Speaking at the Forum, Zoellick quoted a February 2003 speech in
which George W. Bush stated: "Old patterns of conflict in the
Middle East can be broken if all concerned will let go of the bitterness,
hatred and violence, and get on with the serious work of economic
development." For many in Jordan and the Arab world, this statement
sounds like: "Let go of your grievances about justice, human
rights and double standards. Focus instead on making money."
While the administration
has been quick to promote its vision as a new approach, the mechanisms
of MEPI and MEFTA are well-worn elements of US policy toward the
developing world: targeted assistance to the private sector, bilateral
free trade agreements, free trade zones and aid, lots of it. For
a country as small as Jordan, the political stakes are huge. Since
1993, Jordan has been central to Washington's effort to use free
trade incentives and market reform to refashion the Middle East.

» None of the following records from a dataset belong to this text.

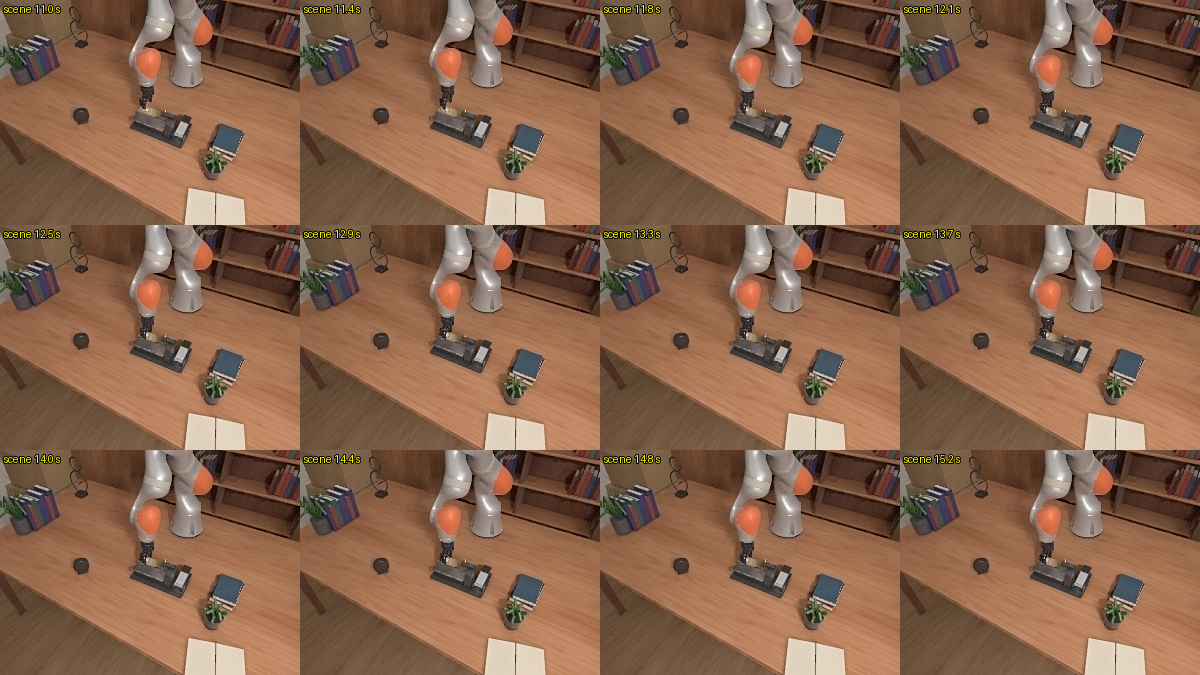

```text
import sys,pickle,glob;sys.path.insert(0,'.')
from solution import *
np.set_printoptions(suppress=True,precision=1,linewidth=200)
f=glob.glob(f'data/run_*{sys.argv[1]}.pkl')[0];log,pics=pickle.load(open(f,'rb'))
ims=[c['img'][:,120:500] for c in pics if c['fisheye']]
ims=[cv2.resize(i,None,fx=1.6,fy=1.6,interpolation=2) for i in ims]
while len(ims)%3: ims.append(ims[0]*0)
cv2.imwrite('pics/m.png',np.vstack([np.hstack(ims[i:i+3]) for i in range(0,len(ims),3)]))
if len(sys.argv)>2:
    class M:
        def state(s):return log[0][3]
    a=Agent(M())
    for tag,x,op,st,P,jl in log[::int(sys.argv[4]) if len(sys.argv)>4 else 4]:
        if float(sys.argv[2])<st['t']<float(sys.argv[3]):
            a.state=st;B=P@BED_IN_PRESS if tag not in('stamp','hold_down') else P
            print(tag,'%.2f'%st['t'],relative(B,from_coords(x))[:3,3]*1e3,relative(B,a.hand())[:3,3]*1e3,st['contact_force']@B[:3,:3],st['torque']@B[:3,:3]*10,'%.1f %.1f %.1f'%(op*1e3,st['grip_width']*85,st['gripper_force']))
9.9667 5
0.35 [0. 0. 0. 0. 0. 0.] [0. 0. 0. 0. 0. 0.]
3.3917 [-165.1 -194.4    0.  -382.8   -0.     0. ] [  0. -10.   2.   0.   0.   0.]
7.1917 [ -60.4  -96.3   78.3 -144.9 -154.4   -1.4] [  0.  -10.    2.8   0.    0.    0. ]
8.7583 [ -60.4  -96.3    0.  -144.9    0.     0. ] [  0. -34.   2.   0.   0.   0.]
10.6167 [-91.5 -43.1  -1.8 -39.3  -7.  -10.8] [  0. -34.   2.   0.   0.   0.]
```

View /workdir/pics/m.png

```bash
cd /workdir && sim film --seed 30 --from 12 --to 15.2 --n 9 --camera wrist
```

The kingdom signed a peace treaty with Israel in 1994, launched
qualified industrial zones in 1997 and signed a free trade agreement
with the US in 2000. Thus, there is ample experience in Jordan from
which one can draw lessons about the larger US agenda for the region.
What are we to make of this Jordanian trade experiment? Is it a
model for the rest of the region? Answering these questions requires
a review of what David Makovsky, an analyst at the Washington Institute
for Near East Policy, has described as "the peace dividend
that sets [Jordan] apart."
DOES TRADE
EQUAL PEACE AND DEVELOPMENT?
On the heels
of the 1994 Israeli-Jordanian peace treaty, US and royal court officials
began encouraging meetings among Israeli, Palestinian and Jordanian
businesspersons. The US logic was simple: creating Arab-Israeli
business links encourages and strengthens the private sector, a
natural supporter of peace and a bulwark against radicalism. The
1995 Amman Economic Summit (a template for the WEF meeting) witnessed
the creation of the Regional Business Council (RBC). The RBC was
managed by American officials and served as a kind of regional chamber
of commerce to facilitate meetings, multilateral exchanges and joint
business ventures among leading Jordanian, Palestinian and Israeli
businesspersons. To provide incentives for these exchanges, US officials
offered the Qualified Industrial Zone (QIZ) program.
The program
establishes zones in Jordan in which manufacturers who locate there
can export -- tariff and tax-free -- to the US market by meeting
precise rules of origin. The rules specify that a minimum of 35
percent of the exported goods must be composed of local content:
11.7 percent of the local content must be Jordanian, 7-8 percent
must be from Israel and the remainder can come from any combination
of the US, Jordan, Israel or the West Bank and Gaza. By creating
incentives for Israelis and Arabs to trade, the reasoning goes,
the rewards of peace will expand and sustainable development will
follow.
Officials at
the WEF meeting were quick to highlight QIZ achievements. Jordan's
exports to the US have risen from less than $20 million in 1999
to over $200 million by 2002. More than 20,000 jobs have been created
in the QIZs, with a reported 70 percent of the jobs going to women.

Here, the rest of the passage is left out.